Once a day they gave each of us a
cup of soup which was all that they prepared in the cookhouse at this
camp. One soup was barley and water (mostly water) and a dirty gray
color. The other was a green soup made with dehydrated vegetables.
This soup had black bugs, about the size of ladybugs, floating on top
of it. Some of the guys could never eat this soup but I was so hungry
that I did. At first I took my spoon and skimmed all the bugs off the
top and ate the rest. I wondered why it was so crunchy until I
discovered that there was a beetle inside all the dehydrated peas in
the soup. After that I just stirred the soup up and ate it as fast as
I could. These two months were very nerve wracking due to the
continual bombing of Nuremburg which was only three miles away. The
Americans bombed it almost every day and the British at night.
Nuremburg had a large railroad terminal and was a favorite target.

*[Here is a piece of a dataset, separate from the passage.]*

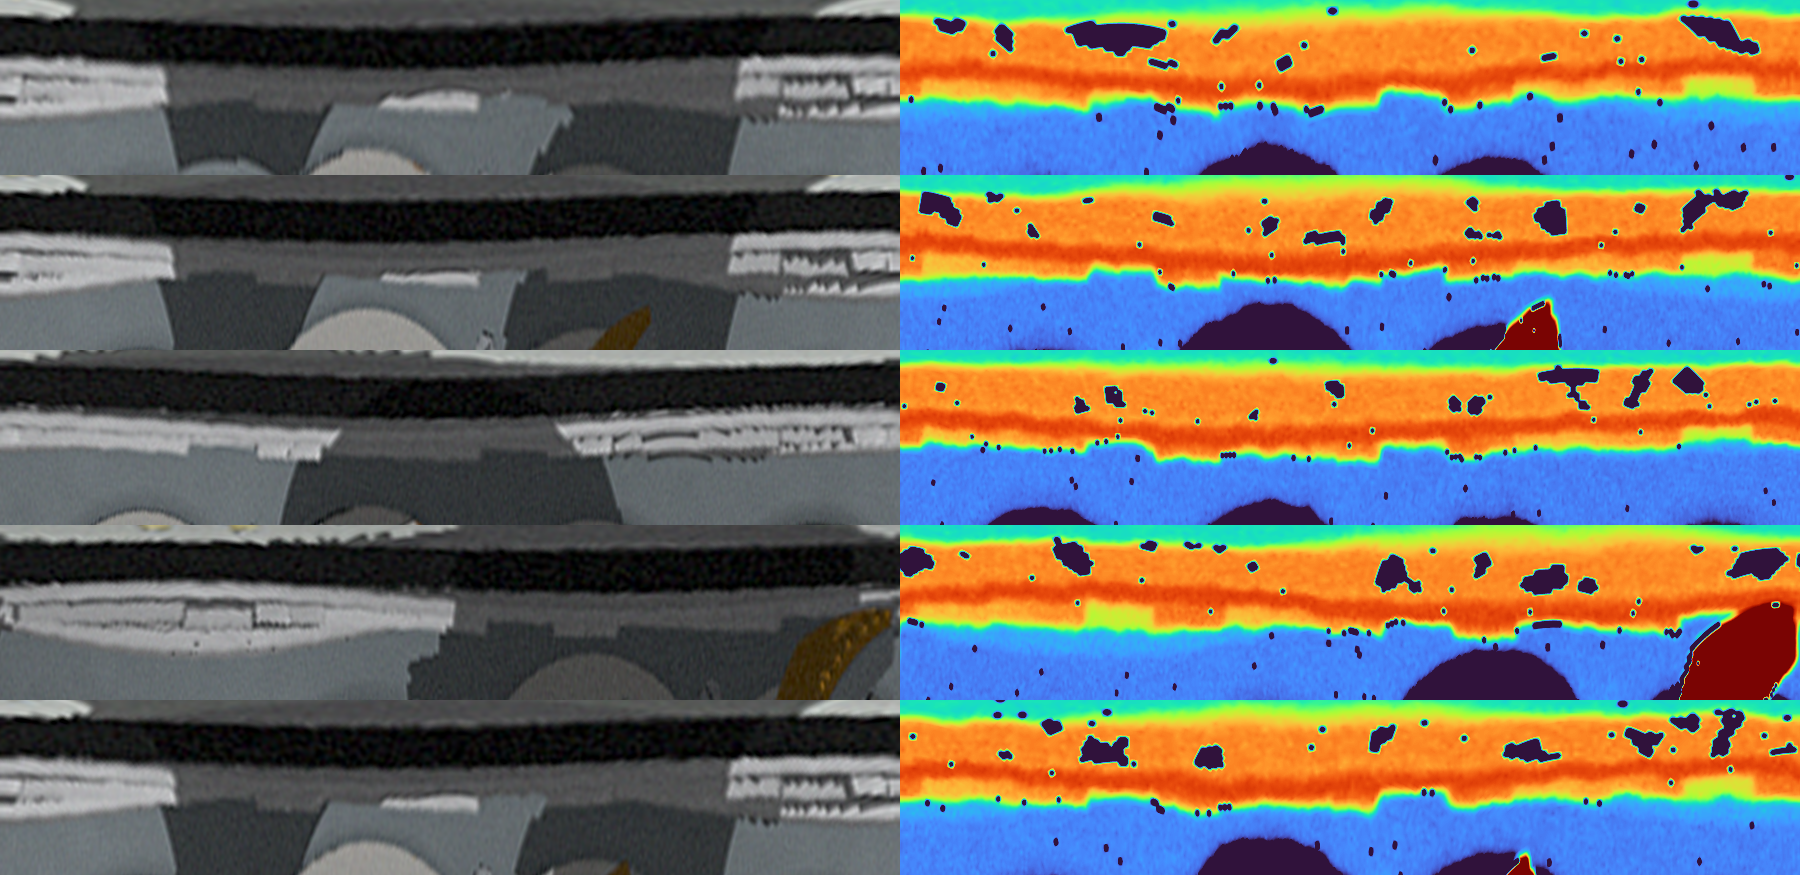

When the bombs fell, the ground and barracks would shake and
everything fell off the shelves as the windows broke. During one raid
the bombs were so close that one wall of our barracks moved Six
inches. At night we crawled under the lower bunk together for safety
as we couldn't leave the building. In the daytime we look two bed
slats with the blanket folded on top and held it over our heads to go
outside and watch the bombing. This was to protect our heads from all
the shrapnel that was falling on the camp.